Thomas has been described as someone who at times "toyed with opposition to Hitler's war" but who fundamentally was a "ruthless pragmatist" whose only concern was "Germany's future as a great power". He was deeply involved in the making of Nazi policy for the occupied Soviet Union, which was to exploit the resources of the country for the benefit of Germany and the German armed forces, at the expense of the deaths by starvation of millions of people. This became known as the Hunger Plan. Thomas worked closely with Herbert Backe, the de facto chief of Nazi agriculture, in developing this plan. On 2 May 1941, Thomas held a meeting to review the strategy. An internal Wehrmacht memorandum prepared by his staff described this policy and acknowledged that "if we take what we need out of the country, there can be no doubt that many millions of people will die of starvation". This memorandum has been described as,

...one of the most extraordinary bureaucratic records in the history of the Nazi regime. In far more unvarnished language than was ever used in relation to the Jewish question, all of the major agencies of the German state agreed to a programme of mass murder, which dwarfed that which Heydrich was to propose to the Wannsee meeting nine months later.

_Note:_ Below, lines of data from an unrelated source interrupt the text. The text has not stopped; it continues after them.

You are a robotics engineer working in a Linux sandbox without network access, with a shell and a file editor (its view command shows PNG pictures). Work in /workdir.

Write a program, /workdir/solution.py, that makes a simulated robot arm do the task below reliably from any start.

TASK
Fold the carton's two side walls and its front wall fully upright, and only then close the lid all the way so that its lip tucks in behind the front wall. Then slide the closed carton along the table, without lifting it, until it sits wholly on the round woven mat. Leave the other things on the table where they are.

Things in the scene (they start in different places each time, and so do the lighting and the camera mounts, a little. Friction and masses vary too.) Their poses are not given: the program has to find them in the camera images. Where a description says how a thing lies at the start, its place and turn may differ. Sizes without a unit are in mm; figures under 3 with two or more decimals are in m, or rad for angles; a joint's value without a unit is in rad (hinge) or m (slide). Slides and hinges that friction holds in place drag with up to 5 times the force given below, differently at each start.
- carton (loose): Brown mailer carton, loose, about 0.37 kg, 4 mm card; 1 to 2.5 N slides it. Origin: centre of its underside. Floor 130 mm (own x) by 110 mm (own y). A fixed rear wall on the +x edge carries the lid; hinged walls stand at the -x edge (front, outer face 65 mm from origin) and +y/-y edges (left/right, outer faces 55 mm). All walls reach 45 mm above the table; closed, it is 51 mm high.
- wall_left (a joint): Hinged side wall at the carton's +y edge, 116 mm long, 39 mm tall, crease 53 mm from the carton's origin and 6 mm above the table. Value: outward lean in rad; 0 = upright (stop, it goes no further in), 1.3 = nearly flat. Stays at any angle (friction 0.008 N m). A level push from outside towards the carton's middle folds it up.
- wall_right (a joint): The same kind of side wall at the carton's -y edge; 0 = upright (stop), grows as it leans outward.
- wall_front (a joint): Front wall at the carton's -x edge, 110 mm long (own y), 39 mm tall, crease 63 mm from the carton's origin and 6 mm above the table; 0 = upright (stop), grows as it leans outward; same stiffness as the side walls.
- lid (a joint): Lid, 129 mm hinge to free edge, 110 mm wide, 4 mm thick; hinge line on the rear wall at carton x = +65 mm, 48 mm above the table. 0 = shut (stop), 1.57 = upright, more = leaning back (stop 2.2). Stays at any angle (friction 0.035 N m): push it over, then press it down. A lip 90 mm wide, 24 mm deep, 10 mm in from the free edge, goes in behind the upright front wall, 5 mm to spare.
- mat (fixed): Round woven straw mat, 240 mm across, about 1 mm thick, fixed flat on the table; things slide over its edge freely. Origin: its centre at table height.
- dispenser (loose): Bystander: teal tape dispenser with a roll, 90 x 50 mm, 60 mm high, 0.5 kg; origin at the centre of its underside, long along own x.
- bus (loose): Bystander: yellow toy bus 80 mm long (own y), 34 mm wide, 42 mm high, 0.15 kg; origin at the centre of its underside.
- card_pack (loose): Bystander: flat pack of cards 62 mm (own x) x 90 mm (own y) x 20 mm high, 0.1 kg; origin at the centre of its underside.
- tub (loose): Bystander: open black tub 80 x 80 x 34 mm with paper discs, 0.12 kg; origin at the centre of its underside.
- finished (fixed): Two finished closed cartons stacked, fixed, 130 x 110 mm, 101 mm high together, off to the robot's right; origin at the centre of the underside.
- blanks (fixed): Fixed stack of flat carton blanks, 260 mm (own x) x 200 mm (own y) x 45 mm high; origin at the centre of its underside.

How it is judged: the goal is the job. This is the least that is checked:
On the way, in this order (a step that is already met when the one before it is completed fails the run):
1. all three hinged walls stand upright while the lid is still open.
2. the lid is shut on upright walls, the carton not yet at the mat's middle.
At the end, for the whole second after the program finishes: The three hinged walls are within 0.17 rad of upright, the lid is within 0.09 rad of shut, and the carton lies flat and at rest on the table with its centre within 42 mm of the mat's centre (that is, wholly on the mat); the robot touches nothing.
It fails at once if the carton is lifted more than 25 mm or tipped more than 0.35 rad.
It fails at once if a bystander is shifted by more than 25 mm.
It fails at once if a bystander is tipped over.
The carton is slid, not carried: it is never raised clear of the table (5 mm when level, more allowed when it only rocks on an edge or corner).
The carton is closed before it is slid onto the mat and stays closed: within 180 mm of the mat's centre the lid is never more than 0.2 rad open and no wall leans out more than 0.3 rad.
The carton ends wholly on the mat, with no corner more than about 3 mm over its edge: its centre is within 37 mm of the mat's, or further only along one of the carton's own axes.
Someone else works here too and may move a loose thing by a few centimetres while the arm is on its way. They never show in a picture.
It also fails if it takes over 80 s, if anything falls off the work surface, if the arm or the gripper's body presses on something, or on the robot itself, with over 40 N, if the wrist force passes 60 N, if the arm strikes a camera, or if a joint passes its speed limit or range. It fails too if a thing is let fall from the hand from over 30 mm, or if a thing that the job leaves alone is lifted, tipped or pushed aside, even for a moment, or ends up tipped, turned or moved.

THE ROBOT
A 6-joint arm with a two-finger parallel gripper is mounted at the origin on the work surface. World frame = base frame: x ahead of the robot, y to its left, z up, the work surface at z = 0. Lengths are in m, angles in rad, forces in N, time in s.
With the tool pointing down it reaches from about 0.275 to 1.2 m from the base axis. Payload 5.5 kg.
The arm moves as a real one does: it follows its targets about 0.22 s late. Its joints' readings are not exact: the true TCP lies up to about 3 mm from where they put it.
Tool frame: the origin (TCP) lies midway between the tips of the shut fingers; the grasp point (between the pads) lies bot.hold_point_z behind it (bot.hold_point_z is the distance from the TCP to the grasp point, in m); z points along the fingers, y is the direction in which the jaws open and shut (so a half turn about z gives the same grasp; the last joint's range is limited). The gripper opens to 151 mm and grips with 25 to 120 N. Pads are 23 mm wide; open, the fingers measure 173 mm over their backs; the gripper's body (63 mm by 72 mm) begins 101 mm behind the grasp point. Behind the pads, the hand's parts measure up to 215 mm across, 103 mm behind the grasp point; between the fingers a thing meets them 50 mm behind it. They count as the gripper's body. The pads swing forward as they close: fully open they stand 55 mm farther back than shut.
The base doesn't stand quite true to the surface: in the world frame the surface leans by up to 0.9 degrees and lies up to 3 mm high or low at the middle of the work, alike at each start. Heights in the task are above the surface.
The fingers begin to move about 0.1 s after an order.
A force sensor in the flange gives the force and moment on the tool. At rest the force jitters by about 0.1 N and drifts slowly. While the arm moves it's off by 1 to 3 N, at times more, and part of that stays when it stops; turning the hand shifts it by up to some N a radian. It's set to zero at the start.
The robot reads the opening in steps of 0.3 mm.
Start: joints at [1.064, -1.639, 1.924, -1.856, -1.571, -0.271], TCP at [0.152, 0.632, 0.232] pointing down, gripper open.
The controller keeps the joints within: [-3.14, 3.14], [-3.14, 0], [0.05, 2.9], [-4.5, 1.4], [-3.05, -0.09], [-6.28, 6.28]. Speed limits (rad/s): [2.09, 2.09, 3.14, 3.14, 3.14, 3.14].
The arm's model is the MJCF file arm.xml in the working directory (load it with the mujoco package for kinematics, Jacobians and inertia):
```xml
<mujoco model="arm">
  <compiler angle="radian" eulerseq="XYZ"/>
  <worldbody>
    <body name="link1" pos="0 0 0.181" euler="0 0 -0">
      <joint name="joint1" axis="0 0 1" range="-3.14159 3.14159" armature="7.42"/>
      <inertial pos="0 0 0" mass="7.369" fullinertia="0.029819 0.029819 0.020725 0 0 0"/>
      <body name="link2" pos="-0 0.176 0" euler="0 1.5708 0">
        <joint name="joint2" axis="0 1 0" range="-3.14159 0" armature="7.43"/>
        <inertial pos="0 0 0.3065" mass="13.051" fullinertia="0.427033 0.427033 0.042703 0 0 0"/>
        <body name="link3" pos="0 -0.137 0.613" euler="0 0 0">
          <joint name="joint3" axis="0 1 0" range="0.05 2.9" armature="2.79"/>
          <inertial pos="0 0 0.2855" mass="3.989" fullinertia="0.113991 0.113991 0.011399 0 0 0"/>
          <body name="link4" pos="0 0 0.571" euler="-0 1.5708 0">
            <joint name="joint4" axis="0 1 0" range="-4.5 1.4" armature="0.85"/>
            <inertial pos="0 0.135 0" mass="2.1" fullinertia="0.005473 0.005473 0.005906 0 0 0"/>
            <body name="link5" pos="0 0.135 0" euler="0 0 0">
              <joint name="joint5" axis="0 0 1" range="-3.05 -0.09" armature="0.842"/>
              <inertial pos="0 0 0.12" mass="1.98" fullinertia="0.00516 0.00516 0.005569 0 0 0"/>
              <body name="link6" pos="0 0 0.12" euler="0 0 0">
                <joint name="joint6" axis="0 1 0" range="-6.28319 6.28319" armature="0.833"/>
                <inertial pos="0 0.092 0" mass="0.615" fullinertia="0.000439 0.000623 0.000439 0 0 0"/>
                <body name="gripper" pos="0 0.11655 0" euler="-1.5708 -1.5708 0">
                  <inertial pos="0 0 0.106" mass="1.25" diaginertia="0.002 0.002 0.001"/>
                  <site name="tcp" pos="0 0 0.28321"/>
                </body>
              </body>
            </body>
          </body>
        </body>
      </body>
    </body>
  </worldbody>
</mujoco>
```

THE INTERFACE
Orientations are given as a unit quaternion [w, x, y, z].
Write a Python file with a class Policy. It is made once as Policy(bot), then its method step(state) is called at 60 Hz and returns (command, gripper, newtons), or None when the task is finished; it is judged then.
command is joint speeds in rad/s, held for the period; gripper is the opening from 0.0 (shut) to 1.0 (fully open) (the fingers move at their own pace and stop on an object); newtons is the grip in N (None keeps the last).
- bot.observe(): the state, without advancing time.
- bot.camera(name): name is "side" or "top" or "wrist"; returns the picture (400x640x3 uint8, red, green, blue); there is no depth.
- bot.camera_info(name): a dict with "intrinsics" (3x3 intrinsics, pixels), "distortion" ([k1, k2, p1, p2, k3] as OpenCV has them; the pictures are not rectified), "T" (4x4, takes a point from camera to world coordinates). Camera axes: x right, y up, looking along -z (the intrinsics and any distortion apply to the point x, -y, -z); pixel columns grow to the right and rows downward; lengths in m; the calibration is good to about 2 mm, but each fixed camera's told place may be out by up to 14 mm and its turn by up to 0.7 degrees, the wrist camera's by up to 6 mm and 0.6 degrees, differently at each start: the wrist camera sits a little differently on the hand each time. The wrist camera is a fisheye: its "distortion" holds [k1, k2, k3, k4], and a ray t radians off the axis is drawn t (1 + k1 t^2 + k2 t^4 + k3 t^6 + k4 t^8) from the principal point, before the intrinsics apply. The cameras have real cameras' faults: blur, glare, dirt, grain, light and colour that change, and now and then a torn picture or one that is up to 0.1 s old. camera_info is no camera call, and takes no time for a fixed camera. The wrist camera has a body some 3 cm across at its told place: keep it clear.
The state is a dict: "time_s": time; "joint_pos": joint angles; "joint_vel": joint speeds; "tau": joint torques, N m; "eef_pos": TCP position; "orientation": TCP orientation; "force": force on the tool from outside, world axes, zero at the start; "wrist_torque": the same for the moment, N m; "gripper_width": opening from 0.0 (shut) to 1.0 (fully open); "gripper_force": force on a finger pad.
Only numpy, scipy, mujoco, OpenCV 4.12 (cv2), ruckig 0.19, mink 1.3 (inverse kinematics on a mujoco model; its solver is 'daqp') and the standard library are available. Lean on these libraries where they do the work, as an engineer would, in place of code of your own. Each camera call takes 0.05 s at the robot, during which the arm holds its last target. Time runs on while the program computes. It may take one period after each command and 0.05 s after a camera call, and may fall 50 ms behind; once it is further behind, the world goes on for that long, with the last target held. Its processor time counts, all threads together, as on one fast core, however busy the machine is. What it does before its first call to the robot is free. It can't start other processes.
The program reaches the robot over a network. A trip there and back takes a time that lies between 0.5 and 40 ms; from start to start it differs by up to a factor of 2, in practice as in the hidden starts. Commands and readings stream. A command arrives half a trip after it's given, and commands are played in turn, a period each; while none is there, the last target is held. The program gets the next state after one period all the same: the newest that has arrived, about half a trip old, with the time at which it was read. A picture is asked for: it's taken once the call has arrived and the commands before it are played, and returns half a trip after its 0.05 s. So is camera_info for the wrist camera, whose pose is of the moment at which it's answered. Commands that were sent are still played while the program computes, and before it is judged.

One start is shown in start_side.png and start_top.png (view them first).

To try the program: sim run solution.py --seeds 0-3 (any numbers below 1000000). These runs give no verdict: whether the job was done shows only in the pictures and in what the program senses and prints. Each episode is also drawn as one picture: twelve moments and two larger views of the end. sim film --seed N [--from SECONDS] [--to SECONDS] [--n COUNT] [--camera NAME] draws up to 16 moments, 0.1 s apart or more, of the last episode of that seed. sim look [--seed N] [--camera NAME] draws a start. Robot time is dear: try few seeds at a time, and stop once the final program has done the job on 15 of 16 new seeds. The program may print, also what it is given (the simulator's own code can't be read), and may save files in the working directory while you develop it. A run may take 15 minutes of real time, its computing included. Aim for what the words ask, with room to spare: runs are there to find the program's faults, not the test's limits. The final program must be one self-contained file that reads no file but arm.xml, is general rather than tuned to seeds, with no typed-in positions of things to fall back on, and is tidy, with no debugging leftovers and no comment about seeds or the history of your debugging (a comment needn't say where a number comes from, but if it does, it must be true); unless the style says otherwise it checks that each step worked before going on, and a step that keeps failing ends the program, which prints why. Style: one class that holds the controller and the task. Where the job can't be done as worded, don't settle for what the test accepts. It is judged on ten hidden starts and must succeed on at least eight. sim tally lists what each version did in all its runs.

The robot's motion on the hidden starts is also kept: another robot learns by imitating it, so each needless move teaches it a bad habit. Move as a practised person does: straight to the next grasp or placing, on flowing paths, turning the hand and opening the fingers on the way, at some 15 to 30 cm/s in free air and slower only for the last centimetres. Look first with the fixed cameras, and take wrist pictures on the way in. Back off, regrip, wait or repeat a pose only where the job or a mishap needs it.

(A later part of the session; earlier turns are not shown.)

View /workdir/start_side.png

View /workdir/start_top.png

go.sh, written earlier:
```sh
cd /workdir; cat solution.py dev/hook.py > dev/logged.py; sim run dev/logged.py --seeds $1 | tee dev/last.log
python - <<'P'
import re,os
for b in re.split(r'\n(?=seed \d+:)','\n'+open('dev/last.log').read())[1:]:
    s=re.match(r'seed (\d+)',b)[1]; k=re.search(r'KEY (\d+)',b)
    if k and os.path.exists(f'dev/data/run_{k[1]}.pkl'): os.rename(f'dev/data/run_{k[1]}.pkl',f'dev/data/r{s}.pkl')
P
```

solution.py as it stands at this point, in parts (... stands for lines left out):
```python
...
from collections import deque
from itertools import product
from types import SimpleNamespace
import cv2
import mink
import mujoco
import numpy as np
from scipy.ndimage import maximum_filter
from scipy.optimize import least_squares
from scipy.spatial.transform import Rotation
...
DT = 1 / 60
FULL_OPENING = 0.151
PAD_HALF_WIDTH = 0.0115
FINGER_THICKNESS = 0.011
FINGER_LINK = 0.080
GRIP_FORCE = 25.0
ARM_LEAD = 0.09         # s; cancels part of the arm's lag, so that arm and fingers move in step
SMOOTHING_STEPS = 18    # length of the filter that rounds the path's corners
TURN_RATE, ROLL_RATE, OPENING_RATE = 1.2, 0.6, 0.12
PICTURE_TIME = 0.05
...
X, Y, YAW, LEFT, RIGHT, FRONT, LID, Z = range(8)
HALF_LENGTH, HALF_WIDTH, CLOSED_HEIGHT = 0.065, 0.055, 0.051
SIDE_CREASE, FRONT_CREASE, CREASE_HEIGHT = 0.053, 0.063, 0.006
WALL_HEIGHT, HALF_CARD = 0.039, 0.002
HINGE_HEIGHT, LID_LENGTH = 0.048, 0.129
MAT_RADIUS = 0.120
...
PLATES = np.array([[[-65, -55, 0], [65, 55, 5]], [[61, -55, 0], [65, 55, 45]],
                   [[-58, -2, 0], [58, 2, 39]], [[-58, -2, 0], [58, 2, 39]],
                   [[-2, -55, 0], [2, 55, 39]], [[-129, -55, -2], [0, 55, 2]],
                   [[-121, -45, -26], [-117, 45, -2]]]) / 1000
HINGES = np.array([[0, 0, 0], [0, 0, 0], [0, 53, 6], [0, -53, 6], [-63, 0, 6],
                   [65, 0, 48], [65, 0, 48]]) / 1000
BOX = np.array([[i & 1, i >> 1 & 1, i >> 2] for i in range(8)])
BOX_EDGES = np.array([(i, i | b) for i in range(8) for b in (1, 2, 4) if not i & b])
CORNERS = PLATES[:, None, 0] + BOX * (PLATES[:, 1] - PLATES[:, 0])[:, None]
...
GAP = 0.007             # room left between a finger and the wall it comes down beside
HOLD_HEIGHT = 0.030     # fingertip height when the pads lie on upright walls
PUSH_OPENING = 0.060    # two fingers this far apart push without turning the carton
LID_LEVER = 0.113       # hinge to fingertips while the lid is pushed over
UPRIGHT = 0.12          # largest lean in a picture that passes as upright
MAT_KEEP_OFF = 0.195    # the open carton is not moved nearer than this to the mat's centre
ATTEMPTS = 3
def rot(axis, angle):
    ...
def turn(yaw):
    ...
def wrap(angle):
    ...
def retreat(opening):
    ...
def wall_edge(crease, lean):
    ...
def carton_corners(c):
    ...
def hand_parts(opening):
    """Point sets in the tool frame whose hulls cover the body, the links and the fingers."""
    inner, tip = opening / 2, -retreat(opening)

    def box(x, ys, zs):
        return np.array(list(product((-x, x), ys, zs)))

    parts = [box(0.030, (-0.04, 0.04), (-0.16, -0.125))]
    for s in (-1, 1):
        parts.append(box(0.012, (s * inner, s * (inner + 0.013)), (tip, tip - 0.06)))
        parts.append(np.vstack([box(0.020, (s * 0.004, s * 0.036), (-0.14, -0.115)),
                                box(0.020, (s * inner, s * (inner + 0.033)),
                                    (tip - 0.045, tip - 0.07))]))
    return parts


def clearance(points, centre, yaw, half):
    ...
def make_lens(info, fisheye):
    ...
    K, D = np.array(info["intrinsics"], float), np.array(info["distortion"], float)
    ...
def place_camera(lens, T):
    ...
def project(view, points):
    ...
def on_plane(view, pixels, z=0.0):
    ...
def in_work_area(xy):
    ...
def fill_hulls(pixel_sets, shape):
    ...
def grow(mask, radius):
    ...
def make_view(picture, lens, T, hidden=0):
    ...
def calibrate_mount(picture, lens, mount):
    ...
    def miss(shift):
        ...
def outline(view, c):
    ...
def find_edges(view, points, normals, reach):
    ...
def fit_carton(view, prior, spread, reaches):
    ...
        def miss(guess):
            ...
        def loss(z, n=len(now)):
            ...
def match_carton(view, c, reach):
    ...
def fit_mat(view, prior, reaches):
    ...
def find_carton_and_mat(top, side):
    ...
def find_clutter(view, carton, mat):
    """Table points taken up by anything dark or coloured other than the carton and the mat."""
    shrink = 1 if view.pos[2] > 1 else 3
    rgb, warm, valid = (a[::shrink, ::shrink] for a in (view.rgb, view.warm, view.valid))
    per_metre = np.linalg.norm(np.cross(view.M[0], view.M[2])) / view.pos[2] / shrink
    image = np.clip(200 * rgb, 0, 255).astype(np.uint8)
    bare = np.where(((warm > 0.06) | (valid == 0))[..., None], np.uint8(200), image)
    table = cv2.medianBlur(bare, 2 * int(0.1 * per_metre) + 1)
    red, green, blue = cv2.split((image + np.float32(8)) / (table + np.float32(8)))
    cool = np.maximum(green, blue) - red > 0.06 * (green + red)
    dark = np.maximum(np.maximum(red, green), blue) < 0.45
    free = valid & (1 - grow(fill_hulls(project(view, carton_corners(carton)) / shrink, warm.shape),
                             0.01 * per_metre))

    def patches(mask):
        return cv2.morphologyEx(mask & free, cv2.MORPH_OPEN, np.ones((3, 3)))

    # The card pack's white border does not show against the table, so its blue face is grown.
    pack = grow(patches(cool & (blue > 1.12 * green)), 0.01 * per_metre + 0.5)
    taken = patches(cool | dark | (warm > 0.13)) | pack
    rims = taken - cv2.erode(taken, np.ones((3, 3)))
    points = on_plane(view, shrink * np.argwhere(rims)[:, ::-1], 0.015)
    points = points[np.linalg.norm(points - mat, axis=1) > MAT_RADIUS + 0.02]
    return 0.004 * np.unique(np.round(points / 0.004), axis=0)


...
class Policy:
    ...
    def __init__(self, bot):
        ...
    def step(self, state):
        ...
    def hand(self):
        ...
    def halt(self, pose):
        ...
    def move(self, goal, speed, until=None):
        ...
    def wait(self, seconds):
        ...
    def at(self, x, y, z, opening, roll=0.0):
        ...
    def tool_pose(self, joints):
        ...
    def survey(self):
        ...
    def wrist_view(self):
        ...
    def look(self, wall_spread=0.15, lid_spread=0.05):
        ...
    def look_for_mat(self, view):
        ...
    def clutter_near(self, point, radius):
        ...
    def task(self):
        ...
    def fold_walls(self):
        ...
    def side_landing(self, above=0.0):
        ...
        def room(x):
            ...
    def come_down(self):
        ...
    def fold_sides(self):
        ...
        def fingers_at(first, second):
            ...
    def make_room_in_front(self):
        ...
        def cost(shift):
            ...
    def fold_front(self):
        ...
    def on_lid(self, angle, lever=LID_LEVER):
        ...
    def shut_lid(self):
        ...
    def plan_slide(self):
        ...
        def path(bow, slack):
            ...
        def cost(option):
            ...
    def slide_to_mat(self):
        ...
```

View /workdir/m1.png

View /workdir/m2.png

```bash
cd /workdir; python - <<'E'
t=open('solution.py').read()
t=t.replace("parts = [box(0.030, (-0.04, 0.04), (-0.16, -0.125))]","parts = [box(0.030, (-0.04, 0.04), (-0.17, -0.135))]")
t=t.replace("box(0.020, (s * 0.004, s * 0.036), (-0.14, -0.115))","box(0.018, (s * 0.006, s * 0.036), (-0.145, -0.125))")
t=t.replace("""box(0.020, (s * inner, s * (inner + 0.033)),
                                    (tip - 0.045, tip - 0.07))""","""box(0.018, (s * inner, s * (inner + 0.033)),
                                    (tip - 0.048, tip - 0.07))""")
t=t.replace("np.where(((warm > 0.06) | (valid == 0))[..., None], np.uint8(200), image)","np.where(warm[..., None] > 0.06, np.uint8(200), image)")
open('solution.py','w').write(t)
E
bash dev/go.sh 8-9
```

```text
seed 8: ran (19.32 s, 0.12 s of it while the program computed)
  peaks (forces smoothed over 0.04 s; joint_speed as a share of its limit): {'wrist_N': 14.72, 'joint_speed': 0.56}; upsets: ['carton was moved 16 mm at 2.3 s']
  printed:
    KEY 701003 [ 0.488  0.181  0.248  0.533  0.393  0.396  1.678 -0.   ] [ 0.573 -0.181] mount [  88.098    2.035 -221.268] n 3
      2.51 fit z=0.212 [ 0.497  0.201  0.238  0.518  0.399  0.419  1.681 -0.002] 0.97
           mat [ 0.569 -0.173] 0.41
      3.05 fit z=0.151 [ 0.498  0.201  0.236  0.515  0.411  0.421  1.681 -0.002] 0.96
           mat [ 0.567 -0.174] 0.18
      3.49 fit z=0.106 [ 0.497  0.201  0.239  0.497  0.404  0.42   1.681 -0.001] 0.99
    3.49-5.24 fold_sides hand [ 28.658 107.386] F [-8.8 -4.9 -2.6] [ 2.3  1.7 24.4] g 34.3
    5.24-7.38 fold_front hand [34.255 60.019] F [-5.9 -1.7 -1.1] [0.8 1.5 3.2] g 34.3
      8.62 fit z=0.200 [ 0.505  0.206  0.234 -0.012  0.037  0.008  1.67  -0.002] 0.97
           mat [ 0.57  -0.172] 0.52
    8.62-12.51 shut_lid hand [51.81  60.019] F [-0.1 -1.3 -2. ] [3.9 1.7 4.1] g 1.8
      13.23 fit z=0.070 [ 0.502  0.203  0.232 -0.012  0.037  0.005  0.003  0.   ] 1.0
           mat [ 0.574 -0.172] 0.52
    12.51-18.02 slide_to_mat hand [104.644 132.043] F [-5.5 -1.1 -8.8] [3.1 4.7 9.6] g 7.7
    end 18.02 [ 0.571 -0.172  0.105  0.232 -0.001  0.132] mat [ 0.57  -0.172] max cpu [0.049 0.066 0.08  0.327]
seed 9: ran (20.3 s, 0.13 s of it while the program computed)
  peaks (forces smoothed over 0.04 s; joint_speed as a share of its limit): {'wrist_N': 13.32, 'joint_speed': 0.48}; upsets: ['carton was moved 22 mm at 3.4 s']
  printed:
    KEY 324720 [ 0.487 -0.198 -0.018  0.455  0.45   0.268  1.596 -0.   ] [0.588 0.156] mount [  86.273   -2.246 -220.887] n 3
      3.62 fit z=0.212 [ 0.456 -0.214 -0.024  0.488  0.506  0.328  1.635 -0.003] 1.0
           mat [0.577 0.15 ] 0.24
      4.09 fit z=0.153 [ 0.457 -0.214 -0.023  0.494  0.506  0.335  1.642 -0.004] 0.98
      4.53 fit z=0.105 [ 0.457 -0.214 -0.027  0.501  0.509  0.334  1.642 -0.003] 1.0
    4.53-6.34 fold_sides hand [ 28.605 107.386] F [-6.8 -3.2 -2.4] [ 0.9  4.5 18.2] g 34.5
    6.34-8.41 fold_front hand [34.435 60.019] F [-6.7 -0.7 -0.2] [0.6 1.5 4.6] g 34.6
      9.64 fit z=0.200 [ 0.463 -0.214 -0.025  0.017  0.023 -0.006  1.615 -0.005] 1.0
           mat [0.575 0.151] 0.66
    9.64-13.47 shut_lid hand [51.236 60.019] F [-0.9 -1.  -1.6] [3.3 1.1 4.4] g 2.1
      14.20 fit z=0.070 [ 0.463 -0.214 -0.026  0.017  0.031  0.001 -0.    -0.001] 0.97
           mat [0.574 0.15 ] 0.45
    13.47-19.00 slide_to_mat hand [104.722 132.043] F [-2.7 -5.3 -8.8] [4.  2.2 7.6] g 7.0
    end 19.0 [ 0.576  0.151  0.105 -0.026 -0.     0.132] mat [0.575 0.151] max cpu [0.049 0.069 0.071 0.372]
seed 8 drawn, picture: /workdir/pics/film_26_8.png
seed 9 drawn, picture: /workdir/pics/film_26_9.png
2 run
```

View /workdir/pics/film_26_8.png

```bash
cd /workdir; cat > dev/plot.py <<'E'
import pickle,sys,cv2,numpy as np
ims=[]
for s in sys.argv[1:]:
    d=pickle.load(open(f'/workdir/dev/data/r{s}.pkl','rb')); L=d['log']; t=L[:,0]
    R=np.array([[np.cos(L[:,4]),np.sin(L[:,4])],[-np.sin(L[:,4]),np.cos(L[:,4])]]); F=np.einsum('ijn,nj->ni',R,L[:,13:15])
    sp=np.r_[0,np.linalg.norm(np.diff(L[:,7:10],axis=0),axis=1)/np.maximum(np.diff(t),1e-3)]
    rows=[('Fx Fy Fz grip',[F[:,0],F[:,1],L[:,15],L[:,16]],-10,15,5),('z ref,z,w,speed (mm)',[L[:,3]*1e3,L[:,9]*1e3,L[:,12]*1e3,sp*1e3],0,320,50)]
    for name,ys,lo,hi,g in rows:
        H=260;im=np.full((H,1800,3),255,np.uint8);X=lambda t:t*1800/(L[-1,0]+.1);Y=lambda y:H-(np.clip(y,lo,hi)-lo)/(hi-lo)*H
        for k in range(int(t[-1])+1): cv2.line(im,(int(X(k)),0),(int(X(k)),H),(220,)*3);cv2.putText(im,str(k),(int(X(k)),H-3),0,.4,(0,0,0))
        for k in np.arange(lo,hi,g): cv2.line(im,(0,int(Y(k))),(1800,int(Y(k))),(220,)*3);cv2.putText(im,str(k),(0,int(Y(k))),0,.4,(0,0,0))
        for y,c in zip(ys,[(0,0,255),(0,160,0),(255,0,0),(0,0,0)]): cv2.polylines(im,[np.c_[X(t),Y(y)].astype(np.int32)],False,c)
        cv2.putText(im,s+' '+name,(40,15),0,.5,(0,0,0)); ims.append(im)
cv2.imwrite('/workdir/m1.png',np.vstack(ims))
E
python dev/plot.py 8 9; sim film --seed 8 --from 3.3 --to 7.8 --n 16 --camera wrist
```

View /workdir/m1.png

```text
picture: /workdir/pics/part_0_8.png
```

The historian, Christopher Browning, wrote that on 2 May 1941, the state secretaries of various ministries met with Thomas and agreed to make it a priority to supply the army with food from Russia and to ship other essential agricultural products, including grain, to Germany. "In doing so" Thomas's protocol laconically stated, "umpteen million people will doubtless starve to death, if we extract everything necessary for us from the country". While the memorandum did not estimate how many millions would die, Backe stated that the "surplus population" of the Soviet Union was 20 to 30 million. German policy for the invasion, and instructions to the troops, were deliberately calculated either to kill these 20 to 30 million through starvation or force them to flee to Siberia.